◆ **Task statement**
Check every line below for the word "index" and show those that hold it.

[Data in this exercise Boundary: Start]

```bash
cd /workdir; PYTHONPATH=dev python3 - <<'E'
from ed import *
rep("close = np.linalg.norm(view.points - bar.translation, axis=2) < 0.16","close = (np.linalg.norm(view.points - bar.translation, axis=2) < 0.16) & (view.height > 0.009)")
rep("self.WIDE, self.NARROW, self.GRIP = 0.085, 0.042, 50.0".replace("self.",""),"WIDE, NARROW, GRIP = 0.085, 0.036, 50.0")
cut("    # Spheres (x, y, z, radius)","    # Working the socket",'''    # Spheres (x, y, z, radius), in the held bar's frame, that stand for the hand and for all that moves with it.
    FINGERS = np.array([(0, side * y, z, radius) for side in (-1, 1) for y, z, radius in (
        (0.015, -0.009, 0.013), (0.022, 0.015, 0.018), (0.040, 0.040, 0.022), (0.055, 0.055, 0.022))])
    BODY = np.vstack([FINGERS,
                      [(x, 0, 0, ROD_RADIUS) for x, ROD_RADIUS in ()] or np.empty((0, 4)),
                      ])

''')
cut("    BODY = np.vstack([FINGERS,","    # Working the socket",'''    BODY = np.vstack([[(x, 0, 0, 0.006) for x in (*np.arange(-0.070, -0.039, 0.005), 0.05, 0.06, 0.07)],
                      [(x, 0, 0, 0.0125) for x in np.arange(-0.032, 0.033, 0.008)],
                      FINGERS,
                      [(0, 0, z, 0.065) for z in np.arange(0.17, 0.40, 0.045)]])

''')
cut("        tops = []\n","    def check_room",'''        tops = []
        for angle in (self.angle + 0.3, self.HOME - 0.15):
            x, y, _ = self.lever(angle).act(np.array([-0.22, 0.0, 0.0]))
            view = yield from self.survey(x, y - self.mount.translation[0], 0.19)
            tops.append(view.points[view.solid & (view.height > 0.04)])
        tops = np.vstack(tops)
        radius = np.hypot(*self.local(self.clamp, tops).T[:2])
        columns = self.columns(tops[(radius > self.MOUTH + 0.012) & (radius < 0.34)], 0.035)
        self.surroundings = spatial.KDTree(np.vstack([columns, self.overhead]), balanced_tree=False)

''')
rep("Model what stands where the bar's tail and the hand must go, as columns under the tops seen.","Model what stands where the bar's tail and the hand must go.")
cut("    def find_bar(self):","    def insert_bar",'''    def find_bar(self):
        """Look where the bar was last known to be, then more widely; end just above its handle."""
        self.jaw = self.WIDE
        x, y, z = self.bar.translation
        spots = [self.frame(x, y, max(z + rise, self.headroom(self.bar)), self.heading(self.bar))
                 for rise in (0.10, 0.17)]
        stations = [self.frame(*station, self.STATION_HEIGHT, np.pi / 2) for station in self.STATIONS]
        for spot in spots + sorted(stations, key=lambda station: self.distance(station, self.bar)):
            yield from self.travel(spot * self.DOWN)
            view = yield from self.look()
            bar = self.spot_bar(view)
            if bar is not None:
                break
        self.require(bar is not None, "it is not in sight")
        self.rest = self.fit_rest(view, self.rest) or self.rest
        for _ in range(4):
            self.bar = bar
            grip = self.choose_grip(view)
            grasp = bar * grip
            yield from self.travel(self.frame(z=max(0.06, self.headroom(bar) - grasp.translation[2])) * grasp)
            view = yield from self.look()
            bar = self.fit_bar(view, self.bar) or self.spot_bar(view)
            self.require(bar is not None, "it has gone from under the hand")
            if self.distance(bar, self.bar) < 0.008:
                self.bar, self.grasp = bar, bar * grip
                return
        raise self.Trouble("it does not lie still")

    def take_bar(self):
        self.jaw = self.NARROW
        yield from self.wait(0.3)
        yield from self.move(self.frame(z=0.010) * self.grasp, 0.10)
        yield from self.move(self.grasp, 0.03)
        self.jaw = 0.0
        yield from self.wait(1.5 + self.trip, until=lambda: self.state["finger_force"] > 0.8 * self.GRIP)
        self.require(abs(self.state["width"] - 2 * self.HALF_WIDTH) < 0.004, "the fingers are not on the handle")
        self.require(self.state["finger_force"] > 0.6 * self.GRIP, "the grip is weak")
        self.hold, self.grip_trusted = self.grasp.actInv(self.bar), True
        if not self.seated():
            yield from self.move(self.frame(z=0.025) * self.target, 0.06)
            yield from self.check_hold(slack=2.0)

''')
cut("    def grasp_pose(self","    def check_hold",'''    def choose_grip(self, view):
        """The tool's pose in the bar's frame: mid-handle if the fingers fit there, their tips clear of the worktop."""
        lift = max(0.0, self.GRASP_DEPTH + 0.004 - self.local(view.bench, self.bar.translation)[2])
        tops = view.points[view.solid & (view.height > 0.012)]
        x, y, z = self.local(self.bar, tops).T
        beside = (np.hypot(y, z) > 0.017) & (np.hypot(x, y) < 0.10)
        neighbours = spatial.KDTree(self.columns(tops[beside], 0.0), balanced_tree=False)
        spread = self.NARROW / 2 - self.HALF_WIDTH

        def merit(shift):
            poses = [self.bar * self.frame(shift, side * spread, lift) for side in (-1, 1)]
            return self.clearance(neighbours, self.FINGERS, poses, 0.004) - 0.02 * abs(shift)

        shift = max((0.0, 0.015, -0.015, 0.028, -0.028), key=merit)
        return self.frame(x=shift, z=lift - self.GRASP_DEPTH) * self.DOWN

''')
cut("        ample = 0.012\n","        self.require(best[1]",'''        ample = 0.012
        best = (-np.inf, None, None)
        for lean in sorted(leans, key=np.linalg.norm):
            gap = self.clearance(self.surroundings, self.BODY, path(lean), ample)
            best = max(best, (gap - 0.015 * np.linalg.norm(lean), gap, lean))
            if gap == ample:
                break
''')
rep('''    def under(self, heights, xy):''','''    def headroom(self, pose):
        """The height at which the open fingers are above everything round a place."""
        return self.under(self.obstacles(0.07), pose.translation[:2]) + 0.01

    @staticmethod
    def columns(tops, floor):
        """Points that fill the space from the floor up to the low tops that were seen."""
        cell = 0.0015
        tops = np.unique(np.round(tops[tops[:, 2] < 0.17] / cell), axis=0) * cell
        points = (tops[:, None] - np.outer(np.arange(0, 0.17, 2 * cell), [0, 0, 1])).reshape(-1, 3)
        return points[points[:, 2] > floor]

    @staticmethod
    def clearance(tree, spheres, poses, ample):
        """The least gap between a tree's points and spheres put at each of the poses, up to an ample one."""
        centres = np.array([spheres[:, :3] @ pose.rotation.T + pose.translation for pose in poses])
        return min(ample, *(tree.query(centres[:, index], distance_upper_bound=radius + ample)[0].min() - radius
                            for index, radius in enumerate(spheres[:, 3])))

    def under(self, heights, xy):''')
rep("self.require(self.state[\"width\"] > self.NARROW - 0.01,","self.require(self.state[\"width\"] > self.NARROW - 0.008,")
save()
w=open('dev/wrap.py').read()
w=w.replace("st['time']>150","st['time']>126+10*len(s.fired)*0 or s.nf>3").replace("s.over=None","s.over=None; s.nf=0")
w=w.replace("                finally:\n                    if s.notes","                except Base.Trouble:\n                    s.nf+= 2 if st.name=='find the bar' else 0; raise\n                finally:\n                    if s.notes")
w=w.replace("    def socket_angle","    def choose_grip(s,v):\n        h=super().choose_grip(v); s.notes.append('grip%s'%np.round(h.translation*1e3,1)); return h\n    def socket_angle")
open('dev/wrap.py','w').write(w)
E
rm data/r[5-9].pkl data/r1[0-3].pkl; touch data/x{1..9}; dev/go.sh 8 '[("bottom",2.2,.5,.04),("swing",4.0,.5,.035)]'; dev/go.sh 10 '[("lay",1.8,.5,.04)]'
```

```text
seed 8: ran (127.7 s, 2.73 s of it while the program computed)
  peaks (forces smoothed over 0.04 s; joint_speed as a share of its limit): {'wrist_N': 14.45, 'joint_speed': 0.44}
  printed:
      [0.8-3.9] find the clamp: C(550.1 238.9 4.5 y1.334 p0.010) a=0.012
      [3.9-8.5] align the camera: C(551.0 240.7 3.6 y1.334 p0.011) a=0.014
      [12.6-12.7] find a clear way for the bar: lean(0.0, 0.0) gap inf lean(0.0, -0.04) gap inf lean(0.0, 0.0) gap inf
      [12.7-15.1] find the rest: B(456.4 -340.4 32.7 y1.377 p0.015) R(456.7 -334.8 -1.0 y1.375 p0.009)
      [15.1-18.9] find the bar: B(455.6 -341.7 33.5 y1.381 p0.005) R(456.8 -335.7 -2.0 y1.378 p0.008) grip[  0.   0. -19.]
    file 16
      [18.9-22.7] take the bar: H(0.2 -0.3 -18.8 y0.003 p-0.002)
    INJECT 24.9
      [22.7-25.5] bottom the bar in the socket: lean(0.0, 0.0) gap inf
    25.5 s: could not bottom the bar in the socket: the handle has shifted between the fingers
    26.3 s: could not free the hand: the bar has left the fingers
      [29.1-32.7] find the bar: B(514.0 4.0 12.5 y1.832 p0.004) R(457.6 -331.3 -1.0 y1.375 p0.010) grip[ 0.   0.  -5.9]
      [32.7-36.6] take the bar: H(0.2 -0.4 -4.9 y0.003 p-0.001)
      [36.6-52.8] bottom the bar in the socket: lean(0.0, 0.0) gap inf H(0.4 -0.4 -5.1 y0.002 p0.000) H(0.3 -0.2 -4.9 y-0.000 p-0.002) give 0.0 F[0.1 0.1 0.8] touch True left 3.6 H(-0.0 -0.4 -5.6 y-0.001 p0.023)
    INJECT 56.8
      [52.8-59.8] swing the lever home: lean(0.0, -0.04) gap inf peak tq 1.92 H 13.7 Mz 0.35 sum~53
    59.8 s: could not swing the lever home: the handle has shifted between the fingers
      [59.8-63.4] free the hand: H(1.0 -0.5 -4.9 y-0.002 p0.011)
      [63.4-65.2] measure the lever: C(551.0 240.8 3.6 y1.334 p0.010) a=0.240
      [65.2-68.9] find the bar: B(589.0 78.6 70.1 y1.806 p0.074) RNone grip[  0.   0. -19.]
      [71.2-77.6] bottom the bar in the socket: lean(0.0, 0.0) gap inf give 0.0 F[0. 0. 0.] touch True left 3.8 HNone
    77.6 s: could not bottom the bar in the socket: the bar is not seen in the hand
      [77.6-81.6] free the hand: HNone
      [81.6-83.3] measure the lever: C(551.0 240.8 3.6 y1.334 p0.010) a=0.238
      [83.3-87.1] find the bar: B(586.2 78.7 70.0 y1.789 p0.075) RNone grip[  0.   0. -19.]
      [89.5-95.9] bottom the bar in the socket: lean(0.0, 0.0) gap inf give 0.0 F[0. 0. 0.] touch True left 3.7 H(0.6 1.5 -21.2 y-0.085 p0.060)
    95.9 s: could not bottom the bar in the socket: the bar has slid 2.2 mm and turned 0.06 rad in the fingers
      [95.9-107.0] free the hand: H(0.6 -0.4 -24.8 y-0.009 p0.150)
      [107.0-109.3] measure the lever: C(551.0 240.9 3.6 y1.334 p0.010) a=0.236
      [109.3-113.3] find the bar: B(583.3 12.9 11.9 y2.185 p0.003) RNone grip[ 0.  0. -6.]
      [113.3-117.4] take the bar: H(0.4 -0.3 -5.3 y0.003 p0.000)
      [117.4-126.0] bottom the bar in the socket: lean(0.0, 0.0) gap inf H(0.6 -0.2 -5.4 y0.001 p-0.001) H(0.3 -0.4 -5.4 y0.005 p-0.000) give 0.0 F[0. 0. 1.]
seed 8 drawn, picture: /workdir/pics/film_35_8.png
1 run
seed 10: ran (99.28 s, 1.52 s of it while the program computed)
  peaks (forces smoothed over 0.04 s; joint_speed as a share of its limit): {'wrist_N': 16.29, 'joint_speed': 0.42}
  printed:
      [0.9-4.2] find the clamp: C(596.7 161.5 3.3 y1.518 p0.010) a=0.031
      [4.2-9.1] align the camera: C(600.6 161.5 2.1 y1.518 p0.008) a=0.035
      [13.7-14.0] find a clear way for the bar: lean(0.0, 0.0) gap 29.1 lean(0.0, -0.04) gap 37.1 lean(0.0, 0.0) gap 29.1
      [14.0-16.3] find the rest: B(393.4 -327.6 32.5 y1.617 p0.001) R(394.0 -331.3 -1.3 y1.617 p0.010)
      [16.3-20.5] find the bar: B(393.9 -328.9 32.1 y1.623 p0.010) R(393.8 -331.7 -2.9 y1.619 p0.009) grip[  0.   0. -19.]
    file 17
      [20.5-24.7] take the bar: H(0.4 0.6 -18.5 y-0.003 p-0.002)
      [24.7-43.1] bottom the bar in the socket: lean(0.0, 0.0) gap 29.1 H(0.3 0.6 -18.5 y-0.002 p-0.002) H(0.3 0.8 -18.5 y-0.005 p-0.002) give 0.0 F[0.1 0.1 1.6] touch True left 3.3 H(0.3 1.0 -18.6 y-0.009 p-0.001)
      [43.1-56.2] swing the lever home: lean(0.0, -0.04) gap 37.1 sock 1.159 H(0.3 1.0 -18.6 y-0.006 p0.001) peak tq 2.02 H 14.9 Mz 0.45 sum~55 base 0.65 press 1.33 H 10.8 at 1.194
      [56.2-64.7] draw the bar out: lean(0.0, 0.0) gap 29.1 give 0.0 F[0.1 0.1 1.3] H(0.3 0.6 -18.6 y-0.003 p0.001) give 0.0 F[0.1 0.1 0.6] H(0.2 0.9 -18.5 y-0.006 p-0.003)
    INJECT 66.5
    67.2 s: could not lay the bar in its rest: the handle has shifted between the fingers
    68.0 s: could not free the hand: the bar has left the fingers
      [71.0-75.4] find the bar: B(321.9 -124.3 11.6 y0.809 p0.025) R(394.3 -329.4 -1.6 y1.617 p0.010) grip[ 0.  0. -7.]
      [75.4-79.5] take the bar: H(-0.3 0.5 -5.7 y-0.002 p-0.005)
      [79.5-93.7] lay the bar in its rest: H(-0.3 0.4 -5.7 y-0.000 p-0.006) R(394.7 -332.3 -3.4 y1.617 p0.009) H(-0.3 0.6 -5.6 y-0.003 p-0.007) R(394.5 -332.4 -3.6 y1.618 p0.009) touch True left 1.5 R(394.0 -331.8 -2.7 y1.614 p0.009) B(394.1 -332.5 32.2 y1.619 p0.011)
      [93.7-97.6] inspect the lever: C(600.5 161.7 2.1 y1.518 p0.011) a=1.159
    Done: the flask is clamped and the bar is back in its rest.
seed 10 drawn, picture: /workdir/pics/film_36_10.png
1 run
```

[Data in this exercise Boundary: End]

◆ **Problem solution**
        return min(ample, *(tree.query(centres[:, index], distance_upper_bound=radius + ample)[0].min() - radius
                            for index, radius in enumerate(spheres[:, 3])))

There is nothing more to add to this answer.